Keeping a constant internal temperature of 250F, try to avoid excessive smoking. When the internal temperature of your brisket reaches between 150F – 165F, your brisket is almost ready!

Wrap Your Brisket in Foil to Soak in the Juices, Cool the Meat&Stabilize Flavors

For the final step, let your brisket sit on the grill in FOIL for about 1- 2hrs at a reduced temperature of 175 – 200F. Then, remove and wrap in foil to cool for another hour or so, and – voila! Brisket fit for a king!

Is Brisket Healthy?

There are actually 8 kinds of primal cuts for beef. The brisket is the breast, where the meat is fattier and thicker. Despite having more fat than other cuts, you’ll be relieved to know health experts consider it the good kind of fat.

Brisket cuts are high in oleic acid, a kind of cholesterol that actually lowers LDL (bad cholesterol and reduces the risk of heart disease. Grilled low and slow over a blue fire, the oleic acid-rich fat breaks down, releasing the marinated meat’s savory juices and rich flavor.

Of course, if you are on a low-cholesterol diet you’ll want to watch your portions.  Check out our tips for enjoying a healthy brisket meal this summer!

Healthy Brisket Serving Tips:

  • Do you really need that third helping just because it’s the July 4th weekend? Reward your hard work at weight loss by staying on track even when you’re having fun. Eat moderate portion sizes and drink lots of water instead of extra portions.
  • Switch it up with whole wheat rather than calorie-laden white bread typically used in brisket sandwiches.
  • Are you eating the meat or the condiments?

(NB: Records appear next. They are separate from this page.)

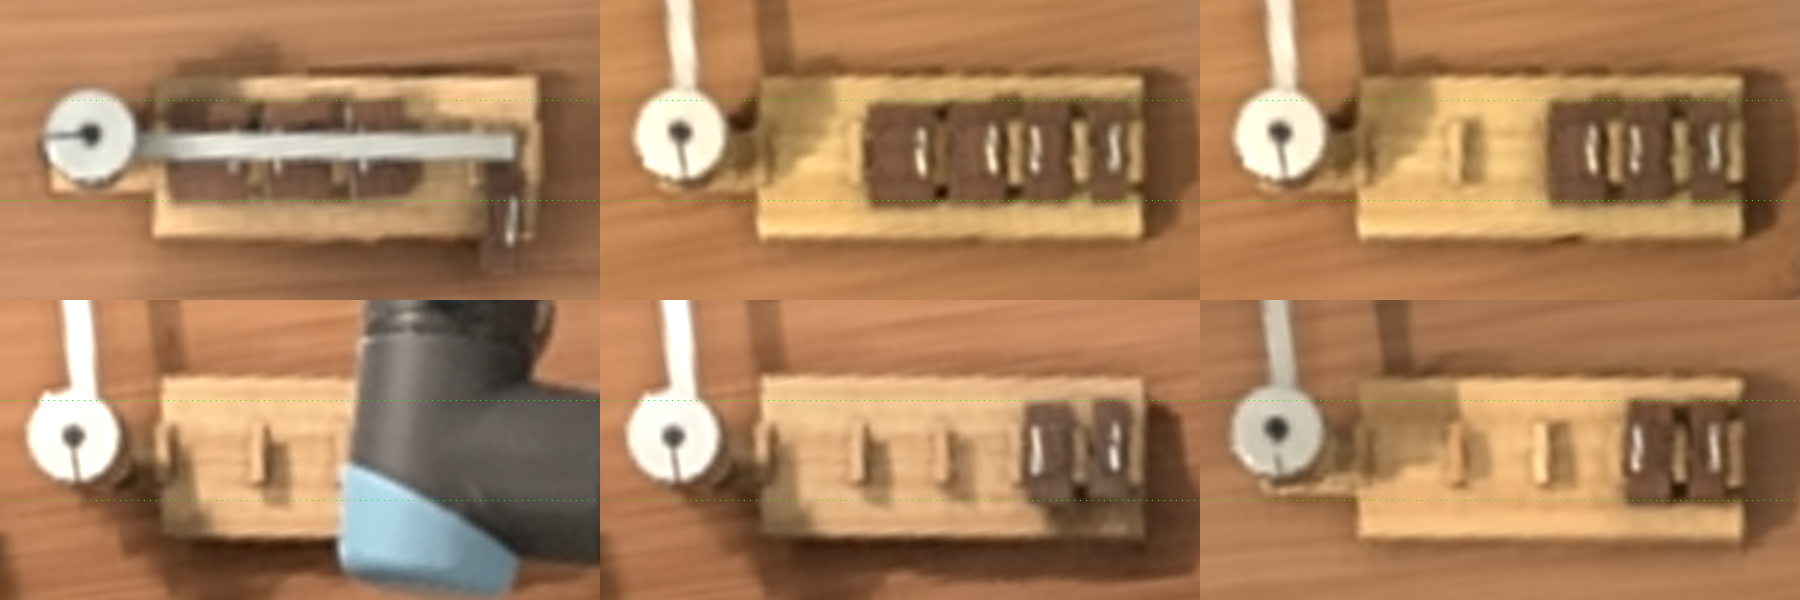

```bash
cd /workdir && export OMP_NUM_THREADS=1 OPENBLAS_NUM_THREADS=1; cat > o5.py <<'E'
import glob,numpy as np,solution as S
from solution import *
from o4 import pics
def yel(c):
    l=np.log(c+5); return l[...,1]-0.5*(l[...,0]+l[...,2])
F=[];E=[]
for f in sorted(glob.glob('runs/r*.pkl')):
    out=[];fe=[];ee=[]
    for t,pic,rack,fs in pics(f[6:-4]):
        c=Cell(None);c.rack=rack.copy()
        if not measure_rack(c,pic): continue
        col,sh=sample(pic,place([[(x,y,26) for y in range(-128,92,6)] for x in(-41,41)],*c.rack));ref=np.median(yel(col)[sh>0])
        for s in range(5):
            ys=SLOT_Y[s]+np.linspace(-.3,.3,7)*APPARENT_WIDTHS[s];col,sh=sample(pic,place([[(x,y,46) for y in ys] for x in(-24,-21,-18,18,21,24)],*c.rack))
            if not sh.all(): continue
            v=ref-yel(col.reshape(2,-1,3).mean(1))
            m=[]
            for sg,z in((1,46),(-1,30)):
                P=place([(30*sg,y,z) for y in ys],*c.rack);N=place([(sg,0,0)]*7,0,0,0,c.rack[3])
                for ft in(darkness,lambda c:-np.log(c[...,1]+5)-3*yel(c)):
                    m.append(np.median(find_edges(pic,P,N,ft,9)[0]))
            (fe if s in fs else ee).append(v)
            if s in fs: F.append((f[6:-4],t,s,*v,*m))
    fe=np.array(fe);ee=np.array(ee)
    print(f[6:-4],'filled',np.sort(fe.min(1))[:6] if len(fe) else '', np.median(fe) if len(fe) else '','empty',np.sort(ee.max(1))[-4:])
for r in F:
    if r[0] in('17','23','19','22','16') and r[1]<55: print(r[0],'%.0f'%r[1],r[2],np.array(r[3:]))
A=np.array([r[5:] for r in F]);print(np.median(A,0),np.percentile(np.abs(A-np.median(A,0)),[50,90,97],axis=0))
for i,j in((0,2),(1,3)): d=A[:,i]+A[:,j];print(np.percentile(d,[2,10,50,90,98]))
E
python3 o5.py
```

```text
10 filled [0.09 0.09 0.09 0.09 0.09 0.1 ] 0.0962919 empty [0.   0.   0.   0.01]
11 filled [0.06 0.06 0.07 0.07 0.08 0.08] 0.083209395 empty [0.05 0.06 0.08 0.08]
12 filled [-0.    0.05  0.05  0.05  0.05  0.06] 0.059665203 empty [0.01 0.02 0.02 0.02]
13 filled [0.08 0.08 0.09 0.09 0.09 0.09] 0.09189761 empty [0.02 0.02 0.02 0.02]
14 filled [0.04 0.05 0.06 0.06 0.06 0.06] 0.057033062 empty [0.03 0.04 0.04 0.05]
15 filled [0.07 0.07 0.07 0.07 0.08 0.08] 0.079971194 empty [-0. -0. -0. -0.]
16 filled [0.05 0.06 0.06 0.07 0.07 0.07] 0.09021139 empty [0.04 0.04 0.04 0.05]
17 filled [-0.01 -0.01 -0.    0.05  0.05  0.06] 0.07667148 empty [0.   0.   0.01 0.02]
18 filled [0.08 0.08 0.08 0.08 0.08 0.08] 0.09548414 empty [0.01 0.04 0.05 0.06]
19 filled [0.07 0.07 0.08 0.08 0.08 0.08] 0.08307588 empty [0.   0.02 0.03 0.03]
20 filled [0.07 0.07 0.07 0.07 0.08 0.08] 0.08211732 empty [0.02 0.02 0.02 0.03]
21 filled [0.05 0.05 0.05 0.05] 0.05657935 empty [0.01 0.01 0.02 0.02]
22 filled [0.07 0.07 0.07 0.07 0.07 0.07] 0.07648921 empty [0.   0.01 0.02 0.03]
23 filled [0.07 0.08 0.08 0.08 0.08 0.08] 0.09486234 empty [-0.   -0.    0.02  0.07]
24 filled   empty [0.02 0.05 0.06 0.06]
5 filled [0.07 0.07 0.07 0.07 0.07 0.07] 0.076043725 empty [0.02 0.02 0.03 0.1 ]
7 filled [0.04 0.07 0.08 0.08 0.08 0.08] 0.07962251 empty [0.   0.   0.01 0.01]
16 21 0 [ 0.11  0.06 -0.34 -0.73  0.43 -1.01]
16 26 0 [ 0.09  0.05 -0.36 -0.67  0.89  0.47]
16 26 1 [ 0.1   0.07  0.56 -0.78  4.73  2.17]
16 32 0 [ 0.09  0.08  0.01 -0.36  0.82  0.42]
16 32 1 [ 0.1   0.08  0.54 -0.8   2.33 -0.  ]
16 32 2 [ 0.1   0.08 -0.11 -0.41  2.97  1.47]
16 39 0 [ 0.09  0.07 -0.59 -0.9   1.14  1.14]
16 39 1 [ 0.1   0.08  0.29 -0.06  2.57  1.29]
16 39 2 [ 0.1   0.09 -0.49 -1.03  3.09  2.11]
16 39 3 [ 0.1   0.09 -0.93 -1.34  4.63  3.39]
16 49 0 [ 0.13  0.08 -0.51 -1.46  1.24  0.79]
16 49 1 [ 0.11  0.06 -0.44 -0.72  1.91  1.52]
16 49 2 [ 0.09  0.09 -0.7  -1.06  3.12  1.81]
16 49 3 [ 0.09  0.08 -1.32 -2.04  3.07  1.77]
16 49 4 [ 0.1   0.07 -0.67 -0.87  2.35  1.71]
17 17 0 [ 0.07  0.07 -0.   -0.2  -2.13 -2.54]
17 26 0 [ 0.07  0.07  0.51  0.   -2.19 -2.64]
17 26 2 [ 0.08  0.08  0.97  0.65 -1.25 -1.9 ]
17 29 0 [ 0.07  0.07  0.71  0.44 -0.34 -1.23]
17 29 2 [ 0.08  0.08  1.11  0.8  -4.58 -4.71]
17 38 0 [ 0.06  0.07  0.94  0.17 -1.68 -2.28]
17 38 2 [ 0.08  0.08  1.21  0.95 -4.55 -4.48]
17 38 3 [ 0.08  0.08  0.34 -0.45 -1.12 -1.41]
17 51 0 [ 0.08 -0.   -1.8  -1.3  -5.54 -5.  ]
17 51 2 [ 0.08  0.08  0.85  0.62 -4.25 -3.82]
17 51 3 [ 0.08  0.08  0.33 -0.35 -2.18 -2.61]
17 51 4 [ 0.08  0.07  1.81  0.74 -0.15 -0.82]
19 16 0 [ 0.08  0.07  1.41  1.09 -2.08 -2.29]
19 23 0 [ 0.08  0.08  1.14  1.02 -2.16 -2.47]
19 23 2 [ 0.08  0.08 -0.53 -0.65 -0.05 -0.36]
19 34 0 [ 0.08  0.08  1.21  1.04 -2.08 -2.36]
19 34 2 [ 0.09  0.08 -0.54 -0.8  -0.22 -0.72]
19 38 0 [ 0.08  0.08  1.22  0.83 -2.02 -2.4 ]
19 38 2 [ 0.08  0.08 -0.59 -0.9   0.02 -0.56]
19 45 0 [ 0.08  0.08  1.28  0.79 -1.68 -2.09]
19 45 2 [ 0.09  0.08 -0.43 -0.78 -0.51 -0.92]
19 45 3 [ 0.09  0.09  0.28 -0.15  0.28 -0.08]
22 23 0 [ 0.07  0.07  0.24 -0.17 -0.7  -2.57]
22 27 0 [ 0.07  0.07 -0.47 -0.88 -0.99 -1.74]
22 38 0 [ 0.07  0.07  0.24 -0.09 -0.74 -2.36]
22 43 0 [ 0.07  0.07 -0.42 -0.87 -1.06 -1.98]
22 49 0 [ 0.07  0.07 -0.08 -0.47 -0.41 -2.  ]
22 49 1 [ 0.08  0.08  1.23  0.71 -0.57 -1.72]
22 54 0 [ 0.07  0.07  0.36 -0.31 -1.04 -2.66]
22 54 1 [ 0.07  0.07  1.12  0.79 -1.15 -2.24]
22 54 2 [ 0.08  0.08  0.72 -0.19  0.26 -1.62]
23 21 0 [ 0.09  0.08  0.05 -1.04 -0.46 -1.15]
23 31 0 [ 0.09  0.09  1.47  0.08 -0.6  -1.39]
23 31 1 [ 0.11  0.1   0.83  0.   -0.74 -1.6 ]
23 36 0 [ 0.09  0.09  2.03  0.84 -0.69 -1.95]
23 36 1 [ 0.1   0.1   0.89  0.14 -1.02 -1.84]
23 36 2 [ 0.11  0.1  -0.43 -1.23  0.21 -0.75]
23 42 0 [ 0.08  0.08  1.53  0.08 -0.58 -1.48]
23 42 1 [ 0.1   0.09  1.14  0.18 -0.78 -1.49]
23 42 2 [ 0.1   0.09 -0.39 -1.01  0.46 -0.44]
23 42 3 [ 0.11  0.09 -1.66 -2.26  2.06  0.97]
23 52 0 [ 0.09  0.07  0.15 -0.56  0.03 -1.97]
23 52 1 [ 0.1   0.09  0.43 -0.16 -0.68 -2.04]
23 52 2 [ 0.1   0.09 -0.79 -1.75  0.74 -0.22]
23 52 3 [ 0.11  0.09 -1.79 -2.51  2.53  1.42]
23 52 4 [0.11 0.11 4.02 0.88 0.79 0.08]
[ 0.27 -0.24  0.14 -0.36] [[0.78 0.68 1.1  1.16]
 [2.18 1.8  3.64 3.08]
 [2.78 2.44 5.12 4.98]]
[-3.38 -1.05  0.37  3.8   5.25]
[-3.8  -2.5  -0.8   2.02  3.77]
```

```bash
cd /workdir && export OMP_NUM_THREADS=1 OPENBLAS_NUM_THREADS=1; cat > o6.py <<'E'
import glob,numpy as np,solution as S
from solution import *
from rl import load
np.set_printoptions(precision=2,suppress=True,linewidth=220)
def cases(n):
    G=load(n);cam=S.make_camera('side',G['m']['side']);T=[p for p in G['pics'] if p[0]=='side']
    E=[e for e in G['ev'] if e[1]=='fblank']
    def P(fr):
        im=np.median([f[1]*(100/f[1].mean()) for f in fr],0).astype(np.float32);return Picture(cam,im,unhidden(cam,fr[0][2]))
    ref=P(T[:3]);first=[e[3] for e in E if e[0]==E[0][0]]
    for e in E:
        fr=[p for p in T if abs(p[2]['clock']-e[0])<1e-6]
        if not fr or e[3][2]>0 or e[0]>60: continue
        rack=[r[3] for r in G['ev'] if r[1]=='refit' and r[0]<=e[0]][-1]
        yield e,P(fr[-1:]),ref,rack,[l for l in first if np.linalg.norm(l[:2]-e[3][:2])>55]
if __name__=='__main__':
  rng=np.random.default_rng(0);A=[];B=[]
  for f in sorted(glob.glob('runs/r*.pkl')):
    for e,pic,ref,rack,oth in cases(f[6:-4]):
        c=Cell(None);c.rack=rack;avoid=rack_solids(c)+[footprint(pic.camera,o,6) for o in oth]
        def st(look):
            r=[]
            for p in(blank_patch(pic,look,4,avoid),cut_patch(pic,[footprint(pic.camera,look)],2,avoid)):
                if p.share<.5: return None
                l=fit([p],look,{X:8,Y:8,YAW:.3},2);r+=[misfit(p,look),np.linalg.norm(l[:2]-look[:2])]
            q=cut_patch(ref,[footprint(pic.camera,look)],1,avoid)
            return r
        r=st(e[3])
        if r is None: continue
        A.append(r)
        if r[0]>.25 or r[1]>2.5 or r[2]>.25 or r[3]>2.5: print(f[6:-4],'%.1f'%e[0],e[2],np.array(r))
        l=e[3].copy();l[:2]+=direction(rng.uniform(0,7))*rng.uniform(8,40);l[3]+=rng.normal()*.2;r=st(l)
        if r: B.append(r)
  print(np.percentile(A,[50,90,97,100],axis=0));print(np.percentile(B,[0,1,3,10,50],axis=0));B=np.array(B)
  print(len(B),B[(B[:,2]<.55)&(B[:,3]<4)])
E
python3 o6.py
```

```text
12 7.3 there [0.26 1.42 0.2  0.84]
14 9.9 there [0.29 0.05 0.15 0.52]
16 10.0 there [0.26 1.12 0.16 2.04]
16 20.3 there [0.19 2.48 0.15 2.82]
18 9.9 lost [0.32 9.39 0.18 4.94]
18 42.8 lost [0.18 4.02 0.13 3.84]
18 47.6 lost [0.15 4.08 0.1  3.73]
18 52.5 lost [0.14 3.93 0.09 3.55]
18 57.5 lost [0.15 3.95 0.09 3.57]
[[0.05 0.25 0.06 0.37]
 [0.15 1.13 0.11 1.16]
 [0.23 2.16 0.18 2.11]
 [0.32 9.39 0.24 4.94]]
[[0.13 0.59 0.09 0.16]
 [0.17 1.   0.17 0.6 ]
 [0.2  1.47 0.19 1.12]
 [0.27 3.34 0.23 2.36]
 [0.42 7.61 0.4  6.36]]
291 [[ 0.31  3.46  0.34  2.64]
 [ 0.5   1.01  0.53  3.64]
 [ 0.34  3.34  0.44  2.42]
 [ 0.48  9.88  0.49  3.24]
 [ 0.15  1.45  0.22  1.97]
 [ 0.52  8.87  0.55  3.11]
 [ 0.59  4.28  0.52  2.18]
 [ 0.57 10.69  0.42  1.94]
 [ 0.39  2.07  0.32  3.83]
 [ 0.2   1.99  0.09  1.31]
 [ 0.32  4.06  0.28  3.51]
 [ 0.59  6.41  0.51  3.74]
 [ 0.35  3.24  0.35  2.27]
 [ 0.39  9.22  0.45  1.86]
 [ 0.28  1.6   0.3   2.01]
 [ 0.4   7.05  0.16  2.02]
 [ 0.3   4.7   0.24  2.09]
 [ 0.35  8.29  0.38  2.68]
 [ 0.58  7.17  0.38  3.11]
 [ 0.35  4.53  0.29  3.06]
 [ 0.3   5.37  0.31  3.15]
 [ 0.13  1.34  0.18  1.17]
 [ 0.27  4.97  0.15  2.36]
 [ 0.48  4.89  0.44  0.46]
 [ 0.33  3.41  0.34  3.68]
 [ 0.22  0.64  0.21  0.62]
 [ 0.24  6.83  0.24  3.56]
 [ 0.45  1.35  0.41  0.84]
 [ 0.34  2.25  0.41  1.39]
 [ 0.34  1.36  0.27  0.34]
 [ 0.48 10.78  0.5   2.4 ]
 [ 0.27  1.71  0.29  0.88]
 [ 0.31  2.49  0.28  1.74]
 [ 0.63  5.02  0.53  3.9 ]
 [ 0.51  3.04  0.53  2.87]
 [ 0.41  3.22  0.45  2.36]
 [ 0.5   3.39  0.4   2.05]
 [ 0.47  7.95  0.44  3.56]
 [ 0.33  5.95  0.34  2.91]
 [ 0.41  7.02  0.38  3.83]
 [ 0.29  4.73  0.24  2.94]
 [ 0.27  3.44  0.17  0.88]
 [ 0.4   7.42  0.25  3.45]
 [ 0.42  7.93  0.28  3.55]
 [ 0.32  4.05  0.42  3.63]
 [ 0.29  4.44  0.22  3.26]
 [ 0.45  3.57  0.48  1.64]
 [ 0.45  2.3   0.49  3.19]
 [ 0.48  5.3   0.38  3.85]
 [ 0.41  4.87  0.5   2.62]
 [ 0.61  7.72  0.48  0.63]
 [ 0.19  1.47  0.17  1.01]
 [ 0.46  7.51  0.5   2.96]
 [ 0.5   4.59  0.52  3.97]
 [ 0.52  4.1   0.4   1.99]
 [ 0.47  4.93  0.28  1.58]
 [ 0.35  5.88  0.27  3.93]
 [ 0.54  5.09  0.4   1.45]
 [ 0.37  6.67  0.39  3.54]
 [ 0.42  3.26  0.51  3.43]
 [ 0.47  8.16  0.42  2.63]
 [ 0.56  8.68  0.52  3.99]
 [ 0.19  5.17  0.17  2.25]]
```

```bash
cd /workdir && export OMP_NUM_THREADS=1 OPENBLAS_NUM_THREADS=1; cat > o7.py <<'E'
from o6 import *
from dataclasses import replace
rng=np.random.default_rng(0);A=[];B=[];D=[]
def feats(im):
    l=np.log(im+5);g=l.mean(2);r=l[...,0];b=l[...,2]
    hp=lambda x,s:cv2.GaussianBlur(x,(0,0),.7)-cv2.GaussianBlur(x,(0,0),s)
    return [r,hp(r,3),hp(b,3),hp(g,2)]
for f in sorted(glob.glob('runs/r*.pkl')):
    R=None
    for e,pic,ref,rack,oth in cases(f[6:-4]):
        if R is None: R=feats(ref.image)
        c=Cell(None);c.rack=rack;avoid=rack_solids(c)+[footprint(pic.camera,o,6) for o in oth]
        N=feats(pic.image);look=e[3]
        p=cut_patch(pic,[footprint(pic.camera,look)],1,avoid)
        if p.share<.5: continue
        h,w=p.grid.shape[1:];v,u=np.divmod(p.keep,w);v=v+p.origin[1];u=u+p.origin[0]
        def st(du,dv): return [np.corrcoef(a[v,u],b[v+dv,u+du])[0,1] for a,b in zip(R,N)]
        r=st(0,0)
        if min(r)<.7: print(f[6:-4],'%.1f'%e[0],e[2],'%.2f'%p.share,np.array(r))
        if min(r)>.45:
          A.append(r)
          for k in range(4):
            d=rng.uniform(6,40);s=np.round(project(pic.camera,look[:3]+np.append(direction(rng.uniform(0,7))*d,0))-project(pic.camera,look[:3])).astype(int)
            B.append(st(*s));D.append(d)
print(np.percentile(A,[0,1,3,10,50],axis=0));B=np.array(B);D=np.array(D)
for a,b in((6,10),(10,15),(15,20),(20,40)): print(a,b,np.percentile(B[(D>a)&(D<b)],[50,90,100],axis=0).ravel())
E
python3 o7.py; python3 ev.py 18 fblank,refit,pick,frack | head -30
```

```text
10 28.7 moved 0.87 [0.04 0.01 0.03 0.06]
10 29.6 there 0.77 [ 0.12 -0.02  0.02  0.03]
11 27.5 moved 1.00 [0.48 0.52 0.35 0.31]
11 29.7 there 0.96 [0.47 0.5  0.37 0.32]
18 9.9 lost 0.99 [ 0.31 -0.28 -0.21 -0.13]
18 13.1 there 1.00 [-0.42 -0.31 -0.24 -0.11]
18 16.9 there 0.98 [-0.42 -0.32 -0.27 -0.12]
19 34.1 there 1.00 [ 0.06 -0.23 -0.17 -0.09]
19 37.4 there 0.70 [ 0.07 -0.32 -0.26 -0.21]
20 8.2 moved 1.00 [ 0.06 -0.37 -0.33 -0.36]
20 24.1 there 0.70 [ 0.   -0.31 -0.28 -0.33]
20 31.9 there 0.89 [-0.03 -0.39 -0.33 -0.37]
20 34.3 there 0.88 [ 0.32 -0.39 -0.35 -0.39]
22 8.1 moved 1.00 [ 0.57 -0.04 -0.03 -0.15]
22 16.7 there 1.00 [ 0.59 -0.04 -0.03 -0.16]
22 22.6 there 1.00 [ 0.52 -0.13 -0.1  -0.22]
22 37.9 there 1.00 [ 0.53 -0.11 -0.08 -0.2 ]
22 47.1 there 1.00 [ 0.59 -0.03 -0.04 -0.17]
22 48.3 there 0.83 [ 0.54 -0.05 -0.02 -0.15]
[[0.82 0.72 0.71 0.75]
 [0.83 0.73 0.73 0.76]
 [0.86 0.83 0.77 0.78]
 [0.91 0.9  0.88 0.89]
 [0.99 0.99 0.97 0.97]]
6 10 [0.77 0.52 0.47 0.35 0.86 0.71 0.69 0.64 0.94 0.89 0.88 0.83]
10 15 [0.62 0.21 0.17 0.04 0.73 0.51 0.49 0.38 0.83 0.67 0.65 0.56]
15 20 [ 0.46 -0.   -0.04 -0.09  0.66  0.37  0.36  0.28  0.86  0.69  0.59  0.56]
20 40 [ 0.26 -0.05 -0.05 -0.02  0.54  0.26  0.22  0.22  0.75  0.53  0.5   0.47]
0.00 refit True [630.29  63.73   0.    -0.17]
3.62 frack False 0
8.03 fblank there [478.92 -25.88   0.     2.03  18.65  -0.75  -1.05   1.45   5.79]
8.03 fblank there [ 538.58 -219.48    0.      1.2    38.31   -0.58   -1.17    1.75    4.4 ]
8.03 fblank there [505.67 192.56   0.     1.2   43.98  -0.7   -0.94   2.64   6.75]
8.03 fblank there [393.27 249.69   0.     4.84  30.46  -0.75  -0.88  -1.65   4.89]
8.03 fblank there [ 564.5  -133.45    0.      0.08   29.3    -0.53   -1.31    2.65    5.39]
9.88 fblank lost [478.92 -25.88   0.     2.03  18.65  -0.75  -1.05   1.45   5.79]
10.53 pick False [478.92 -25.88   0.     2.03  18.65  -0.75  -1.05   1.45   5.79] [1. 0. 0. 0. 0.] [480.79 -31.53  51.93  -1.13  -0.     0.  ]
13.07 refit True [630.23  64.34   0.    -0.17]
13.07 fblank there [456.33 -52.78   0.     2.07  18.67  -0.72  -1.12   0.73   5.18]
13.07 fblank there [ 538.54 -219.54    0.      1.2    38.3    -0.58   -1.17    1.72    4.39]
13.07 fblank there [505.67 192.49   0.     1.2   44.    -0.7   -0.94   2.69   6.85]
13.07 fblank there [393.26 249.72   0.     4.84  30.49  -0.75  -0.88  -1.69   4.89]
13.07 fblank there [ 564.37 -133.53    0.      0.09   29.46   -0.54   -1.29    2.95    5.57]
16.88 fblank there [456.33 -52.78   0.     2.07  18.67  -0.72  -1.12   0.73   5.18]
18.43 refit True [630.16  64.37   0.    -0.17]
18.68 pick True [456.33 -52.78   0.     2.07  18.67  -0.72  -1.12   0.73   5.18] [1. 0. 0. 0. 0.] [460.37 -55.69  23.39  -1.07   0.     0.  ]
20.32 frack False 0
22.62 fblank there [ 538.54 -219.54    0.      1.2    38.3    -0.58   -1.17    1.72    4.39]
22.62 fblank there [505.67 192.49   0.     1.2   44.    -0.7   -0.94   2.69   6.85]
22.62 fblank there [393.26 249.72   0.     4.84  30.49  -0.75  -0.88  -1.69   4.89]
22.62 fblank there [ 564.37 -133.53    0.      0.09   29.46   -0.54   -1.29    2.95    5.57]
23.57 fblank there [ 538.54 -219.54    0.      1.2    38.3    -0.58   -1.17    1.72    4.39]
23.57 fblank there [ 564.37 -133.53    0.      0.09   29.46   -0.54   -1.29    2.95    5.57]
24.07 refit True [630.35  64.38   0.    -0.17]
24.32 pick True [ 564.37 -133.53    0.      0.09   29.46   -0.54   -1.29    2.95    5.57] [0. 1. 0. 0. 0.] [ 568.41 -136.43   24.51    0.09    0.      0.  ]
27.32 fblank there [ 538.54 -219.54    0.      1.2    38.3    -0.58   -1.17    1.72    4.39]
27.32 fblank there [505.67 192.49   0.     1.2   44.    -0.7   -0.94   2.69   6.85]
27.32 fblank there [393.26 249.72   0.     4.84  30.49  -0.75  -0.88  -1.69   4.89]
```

Resist the urge to lather your meat in BBQ sauce and salt, particularly if you’re watching your weight or salt intake.
  • Round out your brisket with lighter sides: try fresh vegetables and salads instead potato salad
  • Alcohol adds calories

It’s always a good idea to review the USDA’s Dietary Guidelines, which establish healthy food and nutrition standards for all Americans.

Happy barbequing everyone!

Penelope Torres

She is a health blogger that knows exactly what readers expect from her writings on nutrition, health and wellness. She inspires them to act and educate them on nutrition and healthy living using real and scientifically-based facts that support her ideas.